As re-globalisation develops, certain regions are emerging as competitive hubs for manufacturing and technology. For instance, Latin America, Israel, the Middle East, and Southeast Asia are witnessing significant growth and becoming attractive business destinations. These regions offer new opportunities for companies seeking cost-effective production and expanding customer bases.
Companies must establish a robust financial infrastructure with global coverage to capitalise on these opportunities in emerging markets and remain agile and competitive while navigating the global economic downturn. Indeed, re-globalisation is transforming the global business landscape, emphasising the need for agile and adaptive strategies. As the world becomes more interconnected, businesses need to be able to make and receive payments in a variety of currencies. This point is especially true for companies that are operating in multiple markets.
What is an adaptive payments infrastructure?
The underpinning of secure and reliable payment infrastructure enables seamless cross-border transactions, facilitates currency conversion, and supports efficient cash management.
Traditional payment infrastructure will likely hinder progress and present problems in an increasingly digitalised world, such as limited currency and country options, high transaction costs and lengthy processing times. Further, old payment methods – including wire transfers and cheques – tend to be slow and expensive. They can also be difficult to use in some countries.
On the other hand, adaptive payment infrastructures:
• support a high volume of currencies and countries
• provide a consolidated view of global cash flows and company liquidity
• enable businesses to access cost-effective local payment rails
• are built API-first to accommodate direct software integration and programmatic automation
By boosting agility through the adoption of an adaptive global payments infrastructure, businesses can overcome the challenges of re-globalisation, streamline processes, and seize the opportunities it presents.
Moreover, partnering with a global payments provider that can offer businesses a range of services – including consolidated treasury management, currency conversion, transaction processing, and fraud prevention – frees up leaders and their teams to focus on quickly remapping their world rather than fretting about costly, ineffective and outdated payment infrastructure.
Organisations have to embrace payment solutions like Airwallex to future-proof operations and leverage emerging markets. By doing so, they can solve the challenges of global transactions, tap into cost-effective manufacturing locations, and meet customer expectations for speedy delivery.
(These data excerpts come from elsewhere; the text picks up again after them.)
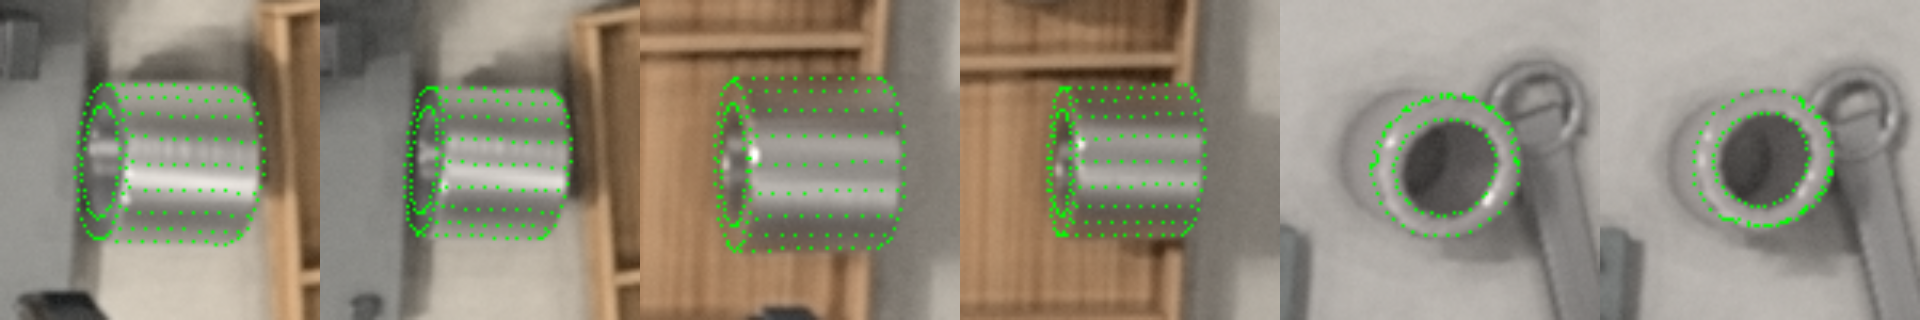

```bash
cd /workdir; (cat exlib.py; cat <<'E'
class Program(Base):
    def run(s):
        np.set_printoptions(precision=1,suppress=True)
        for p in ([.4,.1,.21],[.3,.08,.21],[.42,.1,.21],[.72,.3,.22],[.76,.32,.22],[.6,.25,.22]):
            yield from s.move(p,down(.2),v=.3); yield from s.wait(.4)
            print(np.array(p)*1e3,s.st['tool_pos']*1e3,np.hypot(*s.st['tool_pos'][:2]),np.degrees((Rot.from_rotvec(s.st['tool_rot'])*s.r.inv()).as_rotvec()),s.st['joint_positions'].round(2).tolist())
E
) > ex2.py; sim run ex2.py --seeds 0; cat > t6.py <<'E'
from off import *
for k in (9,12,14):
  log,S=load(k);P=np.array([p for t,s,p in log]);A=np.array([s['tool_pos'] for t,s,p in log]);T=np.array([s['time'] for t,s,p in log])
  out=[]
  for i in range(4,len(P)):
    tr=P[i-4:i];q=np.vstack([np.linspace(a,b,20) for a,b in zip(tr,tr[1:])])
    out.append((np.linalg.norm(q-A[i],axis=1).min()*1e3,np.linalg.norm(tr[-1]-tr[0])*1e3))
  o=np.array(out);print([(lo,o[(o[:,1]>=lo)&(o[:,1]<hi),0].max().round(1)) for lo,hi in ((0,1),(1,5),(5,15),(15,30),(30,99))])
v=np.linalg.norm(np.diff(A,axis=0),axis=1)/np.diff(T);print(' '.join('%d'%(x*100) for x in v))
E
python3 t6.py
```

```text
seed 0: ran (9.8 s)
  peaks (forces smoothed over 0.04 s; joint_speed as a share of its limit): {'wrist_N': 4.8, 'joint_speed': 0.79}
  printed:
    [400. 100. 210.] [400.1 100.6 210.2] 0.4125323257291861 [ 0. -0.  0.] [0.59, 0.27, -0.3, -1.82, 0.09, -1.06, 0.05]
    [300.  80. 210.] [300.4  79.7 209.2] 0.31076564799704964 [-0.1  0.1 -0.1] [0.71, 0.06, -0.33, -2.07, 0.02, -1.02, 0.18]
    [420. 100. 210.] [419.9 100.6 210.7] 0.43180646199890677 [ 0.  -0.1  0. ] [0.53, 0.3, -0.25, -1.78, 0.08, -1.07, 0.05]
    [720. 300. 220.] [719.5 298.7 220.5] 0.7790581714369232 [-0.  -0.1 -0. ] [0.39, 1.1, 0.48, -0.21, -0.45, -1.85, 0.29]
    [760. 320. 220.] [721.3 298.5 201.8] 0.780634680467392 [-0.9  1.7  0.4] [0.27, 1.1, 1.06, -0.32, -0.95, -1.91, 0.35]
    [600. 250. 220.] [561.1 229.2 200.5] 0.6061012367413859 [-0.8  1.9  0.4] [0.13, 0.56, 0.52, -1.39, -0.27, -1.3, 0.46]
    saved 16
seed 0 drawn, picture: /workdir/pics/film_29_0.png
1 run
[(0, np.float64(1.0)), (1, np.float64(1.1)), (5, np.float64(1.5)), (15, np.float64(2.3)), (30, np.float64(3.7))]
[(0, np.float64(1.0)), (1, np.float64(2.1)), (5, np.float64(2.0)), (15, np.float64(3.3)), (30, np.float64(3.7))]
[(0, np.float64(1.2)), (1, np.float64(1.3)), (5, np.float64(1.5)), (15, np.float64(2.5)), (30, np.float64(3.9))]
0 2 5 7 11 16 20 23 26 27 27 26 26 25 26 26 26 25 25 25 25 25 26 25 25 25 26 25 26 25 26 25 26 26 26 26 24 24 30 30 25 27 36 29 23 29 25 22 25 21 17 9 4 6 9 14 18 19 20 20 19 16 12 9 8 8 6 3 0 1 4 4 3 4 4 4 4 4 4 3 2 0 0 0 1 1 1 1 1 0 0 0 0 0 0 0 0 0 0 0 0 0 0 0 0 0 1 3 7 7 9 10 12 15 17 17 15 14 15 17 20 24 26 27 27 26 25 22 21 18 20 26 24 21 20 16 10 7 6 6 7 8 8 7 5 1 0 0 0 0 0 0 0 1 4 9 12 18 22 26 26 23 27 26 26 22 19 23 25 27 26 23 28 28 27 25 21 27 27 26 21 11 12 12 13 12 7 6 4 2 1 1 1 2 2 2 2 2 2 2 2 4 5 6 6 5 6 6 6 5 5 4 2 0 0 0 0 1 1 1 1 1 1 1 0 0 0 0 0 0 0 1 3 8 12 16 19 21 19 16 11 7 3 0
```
Re-globalisation is here to stay
Ultimately, as the world continues to evolve and economic power re-balances, businesses prioritising adaptive global payments will be better positioned to seize opportunities, enhance their competitive advantage, and thrive. With a trusted global payments partner, progressive businesses will evolve operations and reposition themselves for success in an increasingly dynamic and interconnected global marketplace.